There are typically three key reasons to move away from Excel:
- The need for multiple stakeholders to directly manage the budgeting process. To maintain a log of changes and ensure that there is governance in the budgeting process, companies should move away from Excel.
- The need for complex budgeting processes. For instance, if budgeting involves algorithmic or statistical risk factors, companies should move to a more robust budgeting tool that has integrated business intelligence or predictive analytic capabilities.

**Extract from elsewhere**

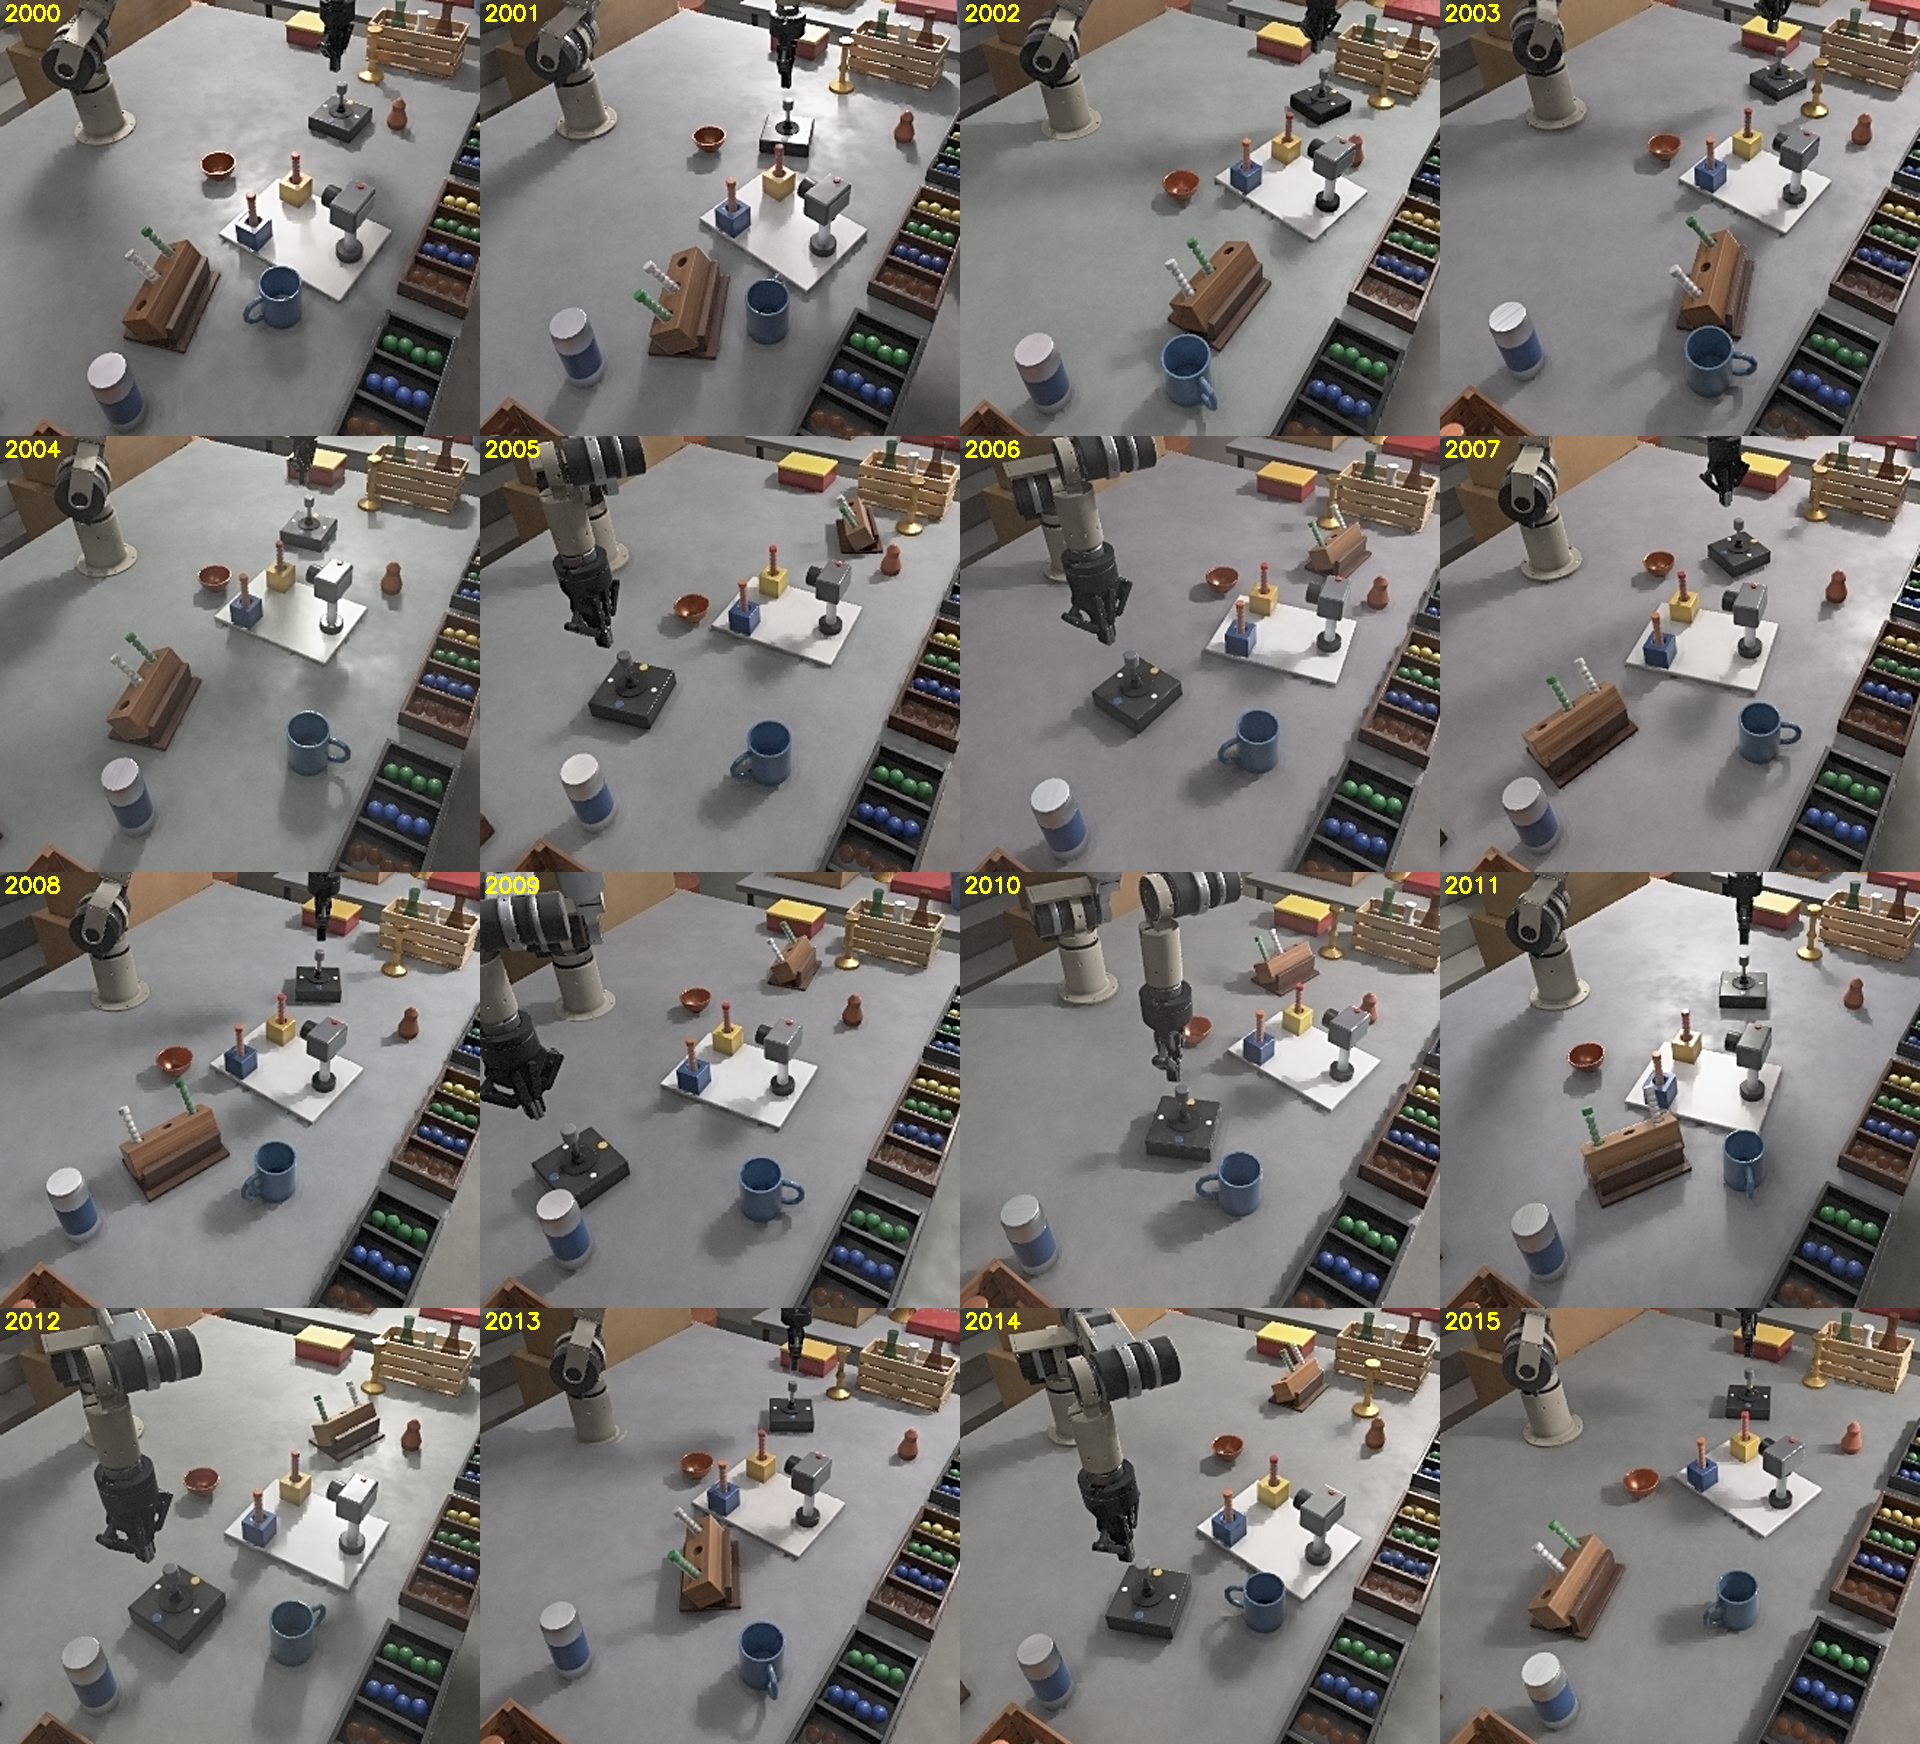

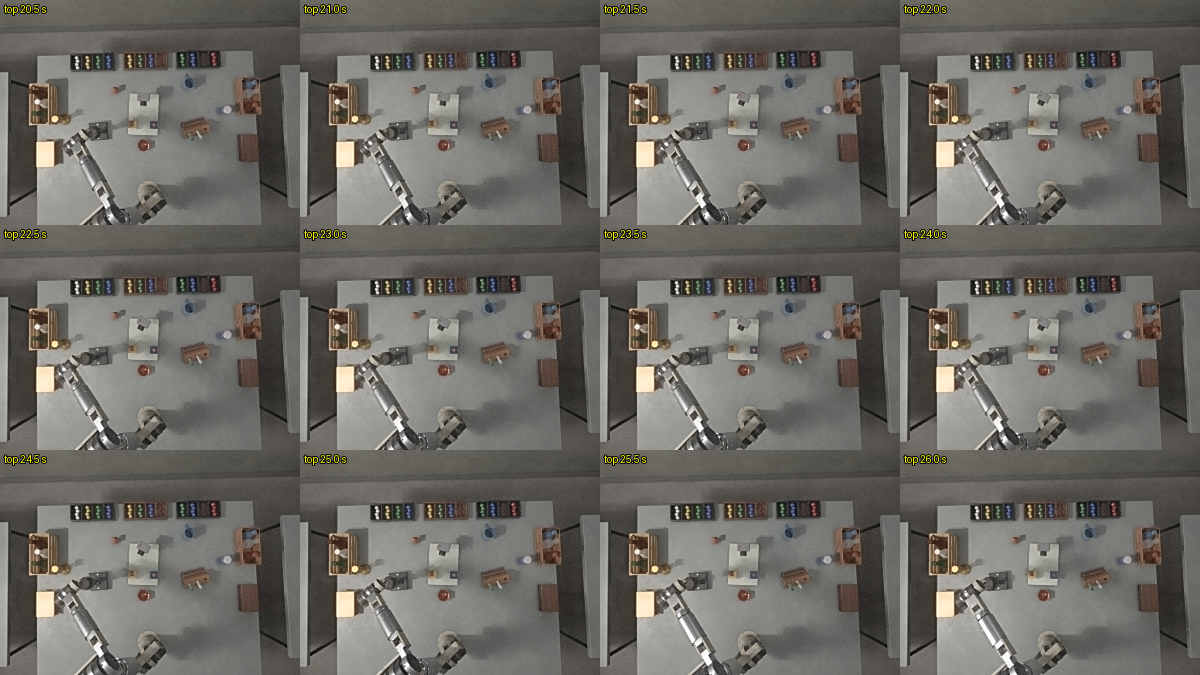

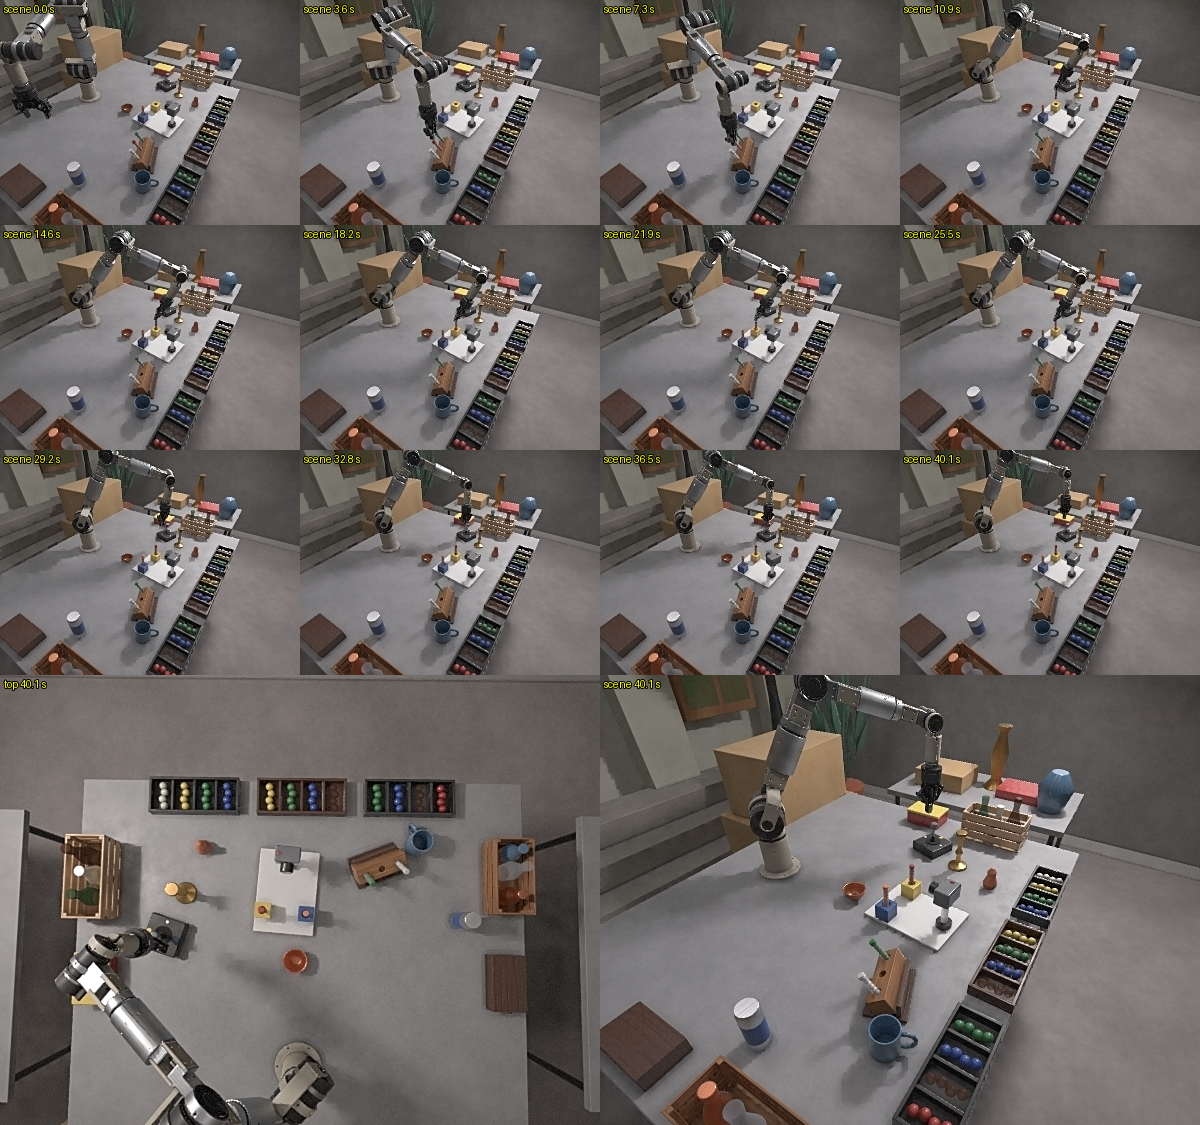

- Budgeting requires significant nonfinancial explanation or analysis. If budgeting requires a high level of documentation from either a governance or compliance perspective, it may be time to move to a budgeting system that has more strategic management or GRC (governance, risk management and compliance) support to manage text and other backing information that will clarify the budget above and beyond Excel's capabilities.
About the author:
Hyoun Park is principal analyst at Nucleus Research Inc., overseeing primary investigative research on analytics, big data, business analytics, social software and enterprise mobility. Follow him on Twitter @hyounpark and read his research at www.nucleusresearch.com.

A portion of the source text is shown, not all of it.